Почти ежедневно возникали ссоры и драки по поводу и без повода. Офицеры хватались за сабли и быстро опускали их в ножны. Нижние чины уж если размахивались, то доводили начатое дело до конца и били друг друга задубелыми кулаками до той поры, пока их силой не разнимали товарищи, а после этого братались, обливаясь кровью и пьяными слезами.

7

В те же примерно дни шумная офицерская компания пировала в гостинице «Европейская». В тостах не было недостатка.
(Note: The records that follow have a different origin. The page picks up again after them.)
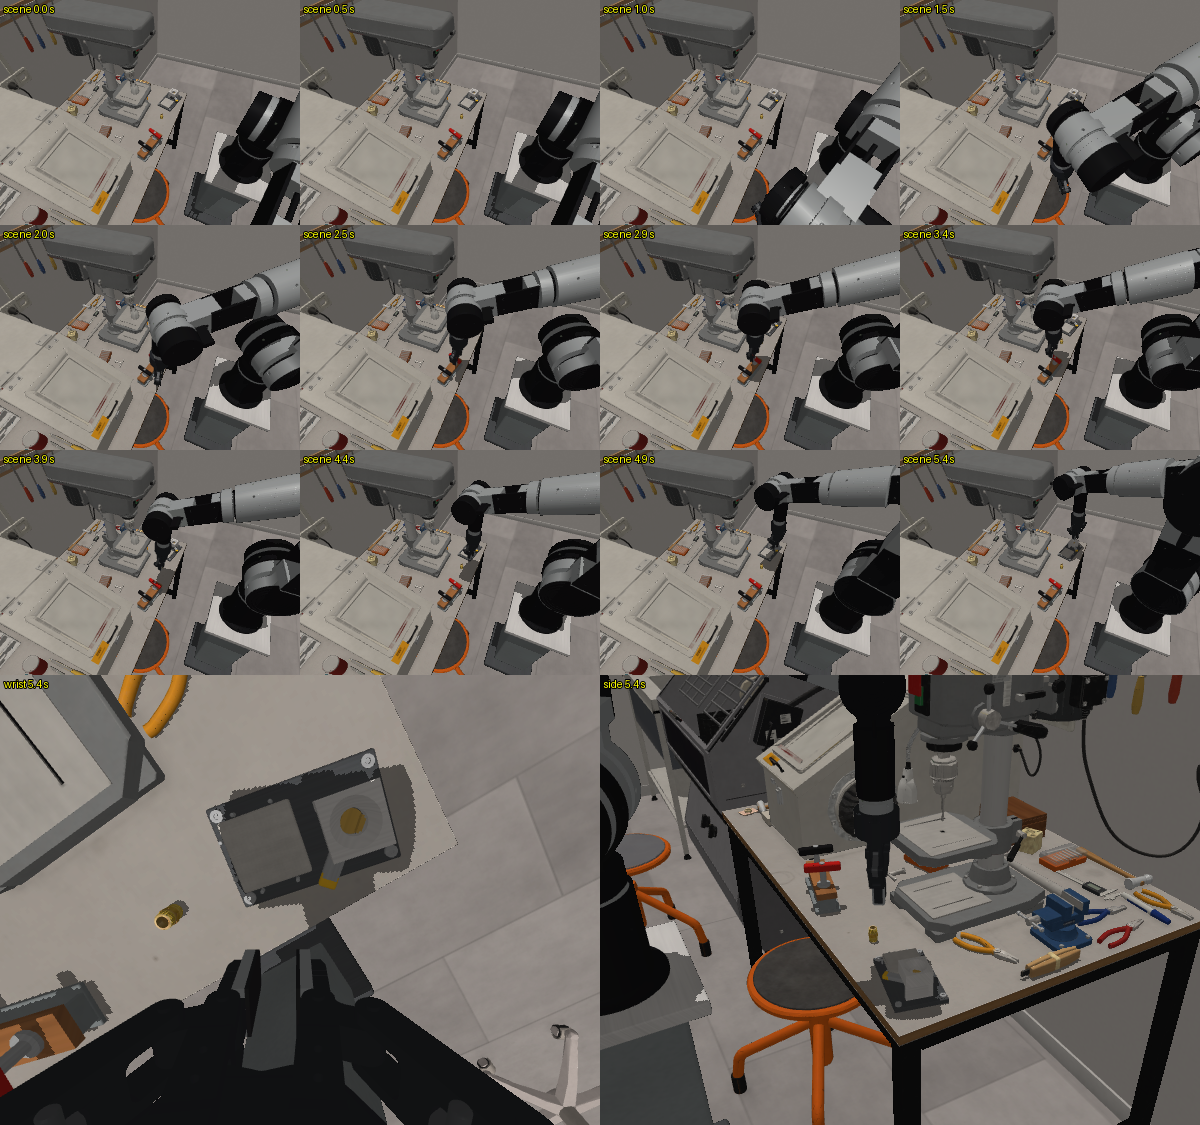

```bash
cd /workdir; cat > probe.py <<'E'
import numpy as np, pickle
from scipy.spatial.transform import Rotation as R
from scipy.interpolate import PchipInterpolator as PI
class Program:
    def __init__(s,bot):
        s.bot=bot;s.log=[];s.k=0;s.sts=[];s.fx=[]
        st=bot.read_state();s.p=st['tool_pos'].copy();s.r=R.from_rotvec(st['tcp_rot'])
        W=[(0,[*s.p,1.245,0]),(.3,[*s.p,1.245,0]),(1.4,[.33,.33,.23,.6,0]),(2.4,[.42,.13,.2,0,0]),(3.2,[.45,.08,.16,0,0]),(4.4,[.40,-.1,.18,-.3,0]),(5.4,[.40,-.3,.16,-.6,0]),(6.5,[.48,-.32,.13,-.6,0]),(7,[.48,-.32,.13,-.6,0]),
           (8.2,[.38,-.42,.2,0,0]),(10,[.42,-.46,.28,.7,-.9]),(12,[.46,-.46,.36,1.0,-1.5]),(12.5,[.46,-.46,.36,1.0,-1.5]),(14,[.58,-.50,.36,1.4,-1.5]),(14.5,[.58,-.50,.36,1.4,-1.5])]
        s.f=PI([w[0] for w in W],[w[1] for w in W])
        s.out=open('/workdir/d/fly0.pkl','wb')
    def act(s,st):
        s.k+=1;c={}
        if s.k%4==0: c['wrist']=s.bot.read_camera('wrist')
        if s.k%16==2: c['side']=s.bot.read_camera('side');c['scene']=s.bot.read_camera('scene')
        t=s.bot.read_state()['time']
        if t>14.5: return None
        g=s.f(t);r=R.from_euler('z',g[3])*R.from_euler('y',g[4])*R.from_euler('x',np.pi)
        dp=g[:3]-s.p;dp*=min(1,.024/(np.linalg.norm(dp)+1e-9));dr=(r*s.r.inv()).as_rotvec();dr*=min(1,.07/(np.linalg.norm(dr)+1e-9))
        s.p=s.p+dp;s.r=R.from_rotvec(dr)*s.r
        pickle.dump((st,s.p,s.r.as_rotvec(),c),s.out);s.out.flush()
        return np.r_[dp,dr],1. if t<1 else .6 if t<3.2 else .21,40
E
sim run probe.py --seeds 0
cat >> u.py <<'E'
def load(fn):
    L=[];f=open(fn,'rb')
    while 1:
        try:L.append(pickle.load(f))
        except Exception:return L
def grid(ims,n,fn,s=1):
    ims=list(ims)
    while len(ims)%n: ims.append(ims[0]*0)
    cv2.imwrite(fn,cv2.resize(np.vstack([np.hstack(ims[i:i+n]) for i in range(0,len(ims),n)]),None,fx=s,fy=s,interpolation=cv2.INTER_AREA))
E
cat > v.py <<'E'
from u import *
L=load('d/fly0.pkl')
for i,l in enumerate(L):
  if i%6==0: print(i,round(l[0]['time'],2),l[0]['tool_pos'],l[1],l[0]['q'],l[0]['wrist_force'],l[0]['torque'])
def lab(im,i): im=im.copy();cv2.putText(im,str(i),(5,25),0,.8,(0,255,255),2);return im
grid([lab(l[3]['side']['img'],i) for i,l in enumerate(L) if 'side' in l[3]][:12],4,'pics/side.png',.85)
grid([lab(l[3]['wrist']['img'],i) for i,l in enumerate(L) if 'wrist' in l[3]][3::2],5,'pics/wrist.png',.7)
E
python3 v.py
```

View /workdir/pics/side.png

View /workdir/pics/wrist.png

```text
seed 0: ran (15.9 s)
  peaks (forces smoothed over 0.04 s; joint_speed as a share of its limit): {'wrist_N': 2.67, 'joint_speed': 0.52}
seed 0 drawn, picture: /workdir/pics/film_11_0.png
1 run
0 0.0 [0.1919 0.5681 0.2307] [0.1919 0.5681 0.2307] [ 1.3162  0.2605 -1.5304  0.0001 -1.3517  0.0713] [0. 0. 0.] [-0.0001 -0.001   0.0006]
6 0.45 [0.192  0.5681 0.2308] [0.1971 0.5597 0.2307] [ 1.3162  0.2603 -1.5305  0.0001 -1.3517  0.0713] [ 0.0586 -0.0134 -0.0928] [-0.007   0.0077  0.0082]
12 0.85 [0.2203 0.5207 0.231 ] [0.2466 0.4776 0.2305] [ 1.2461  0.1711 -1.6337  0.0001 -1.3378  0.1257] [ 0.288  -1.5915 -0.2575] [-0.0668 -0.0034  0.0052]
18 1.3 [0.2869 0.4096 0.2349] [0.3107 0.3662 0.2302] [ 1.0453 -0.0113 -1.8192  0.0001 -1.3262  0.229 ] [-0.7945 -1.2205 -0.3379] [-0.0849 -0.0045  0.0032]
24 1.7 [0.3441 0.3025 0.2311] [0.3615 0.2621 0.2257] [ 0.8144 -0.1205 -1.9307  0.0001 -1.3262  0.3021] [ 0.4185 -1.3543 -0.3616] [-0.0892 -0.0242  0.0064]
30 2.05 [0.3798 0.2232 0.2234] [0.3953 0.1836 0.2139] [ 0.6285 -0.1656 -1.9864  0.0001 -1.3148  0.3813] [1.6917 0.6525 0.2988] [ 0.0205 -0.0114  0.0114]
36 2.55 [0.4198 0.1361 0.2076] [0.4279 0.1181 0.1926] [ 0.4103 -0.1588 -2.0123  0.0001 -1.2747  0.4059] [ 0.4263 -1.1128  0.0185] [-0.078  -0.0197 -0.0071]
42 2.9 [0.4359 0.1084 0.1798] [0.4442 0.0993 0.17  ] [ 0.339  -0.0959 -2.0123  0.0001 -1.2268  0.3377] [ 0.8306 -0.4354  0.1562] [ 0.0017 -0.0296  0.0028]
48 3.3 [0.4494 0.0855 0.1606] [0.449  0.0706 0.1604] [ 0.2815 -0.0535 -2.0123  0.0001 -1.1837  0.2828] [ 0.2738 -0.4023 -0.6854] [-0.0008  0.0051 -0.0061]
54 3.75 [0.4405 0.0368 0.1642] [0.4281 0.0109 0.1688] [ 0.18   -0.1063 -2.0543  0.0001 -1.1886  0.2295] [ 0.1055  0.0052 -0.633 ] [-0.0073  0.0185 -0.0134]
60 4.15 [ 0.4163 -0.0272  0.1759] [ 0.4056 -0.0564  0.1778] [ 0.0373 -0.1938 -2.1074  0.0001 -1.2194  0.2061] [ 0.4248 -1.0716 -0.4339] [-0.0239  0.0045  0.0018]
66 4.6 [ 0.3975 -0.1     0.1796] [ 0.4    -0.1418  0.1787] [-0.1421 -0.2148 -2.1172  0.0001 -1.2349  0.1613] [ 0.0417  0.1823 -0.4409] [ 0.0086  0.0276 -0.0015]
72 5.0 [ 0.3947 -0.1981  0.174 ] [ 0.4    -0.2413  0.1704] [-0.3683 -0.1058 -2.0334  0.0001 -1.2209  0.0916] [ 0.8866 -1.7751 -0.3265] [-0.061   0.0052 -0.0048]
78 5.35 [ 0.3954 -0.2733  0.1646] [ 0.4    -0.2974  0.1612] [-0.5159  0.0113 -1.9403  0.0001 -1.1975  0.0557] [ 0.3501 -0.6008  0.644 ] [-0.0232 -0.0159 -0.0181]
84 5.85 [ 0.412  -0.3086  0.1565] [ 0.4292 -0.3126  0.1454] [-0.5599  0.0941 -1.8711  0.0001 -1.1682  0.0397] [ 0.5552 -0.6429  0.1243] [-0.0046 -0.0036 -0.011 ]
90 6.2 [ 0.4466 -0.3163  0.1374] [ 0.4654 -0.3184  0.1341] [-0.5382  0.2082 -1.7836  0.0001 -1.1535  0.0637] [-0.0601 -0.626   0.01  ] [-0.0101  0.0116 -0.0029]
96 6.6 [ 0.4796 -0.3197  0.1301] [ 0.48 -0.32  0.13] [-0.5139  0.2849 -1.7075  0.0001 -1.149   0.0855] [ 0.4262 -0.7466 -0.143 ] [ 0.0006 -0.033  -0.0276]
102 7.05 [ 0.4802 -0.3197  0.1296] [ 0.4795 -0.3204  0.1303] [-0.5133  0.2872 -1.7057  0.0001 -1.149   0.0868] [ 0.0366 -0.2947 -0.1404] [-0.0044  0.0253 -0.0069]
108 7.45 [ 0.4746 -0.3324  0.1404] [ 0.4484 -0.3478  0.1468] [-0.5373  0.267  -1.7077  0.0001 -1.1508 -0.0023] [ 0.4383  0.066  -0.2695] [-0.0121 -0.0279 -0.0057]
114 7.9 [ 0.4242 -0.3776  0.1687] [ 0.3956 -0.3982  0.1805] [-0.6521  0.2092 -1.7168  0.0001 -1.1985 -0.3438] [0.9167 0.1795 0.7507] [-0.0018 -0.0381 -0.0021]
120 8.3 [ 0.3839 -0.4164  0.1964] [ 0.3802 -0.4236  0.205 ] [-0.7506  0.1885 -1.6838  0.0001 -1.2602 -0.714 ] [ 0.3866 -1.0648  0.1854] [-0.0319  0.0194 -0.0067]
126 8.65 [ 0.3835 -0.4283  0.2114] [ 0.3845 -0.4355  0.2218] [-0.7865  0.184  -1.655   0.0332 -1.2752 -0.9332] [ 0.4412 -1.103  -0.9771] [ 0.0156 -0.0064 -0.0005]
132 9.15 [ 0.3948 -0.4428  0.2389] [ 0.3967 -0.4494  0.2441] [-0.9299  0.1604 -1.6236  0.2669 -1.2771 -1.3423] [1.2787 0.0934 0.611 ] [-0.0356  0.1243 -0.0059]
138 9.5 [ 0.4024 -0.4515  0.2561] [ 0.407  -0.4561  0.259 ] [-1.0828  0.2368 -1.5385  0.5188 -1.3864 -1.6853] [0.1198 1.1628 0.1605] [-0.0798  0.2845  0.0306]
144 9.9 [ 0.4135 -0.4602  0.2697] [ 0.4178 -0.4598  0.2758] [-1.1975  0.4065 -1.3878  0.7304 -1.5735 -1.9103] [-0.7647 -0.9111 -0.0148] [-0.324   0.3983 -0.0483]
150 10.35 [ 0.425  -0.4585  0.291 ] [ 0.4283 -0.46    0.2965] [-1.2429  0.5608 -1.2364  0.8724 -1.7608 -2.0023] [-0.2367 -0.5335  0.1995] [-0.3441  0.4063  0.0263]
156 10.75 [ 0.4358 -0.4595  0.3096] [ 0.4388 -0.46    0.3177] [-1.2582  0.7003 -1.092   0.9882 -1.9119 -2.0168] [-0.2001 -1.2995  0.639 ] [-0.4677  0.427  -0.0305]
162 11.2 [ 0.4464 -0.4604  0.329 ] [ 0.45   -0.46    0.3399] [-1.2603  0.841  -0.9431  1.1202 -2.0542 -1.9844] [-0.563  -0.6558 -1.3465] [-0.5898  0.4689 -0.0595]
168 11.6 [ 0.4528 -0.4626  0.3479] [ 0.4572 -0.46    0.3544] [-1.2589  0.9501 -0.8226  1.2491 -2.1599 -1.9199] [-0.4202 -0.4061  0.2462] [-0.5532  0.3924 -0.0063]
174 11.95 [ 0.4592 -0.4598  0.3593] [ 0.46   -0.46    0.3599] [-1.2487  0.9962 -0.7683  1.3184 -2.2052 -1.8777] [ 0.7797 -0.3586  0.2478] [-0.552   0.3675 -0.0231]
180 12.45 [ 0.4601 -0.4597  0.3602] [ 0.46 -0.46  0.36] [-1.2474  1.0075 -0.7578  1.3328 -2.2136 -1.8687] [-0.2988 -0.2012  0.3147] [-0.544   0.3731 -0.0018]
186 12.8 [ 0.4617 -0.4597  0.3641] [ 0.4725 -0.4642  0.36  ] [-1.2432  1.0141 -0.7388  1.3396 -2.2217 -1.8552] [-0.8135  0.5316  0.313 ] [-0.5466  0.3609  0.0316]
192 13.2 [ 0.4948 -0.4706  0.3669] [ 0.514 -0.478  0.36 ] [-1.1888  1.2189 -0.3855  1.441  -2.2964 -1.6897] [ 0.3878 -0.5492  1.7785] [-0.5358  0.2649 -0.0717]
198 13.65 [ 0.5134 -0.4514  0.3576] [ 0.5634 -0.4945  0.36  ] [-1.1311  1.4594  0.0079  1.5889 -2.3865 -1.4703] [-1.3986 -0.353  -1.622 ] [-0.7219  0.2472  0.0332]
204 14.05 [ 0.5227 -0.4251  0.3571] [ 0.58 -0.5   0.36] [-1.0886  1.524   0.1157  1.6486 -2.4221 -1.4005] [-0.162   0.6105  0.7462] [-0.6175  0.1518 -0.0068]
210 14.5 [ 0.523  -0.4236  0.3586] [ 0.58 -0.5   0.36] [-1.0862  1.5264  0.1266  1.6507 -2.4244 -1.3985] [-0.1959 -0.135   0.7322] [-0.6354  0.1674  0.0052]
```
Пили и за императрицу, и за самого августейшего, и за одну из его любимых фрейлин, близким знакомством с которой хвастался вертлявый голубоглазый двадцатидвухлетний хорунжий Жмурин, веселый, ладно сложенный блондин.

— Она в меня какое-то время как кошка была влюблена! — восклицал Жмурин. — Только обстоятельства не позволили сблизиться.

Один из друзей не совсем уверенно заметил: — А может, ты зря столь неосторожно выражаешься? Не дай бог, дойдет до самого.

— Ну и что же, — весело перебил его Жмурин. — Я — Александр, и он — Александр. А Александр Александра обидеть не может.

Все расхохотались. Жмурин действительно был красив. Он уже в Новочеркасске успел обратить на себя внимание влиятельных дам. Жена полицмейстера была от него без ума, супруга местного богача армянина Арутинова тайно ее ревновала. Но обе вместе зеленели от злости, когда на благотворительных вечерах Жмурин приглашал на первую кадриль молоденькую дочь генерала Иловайского.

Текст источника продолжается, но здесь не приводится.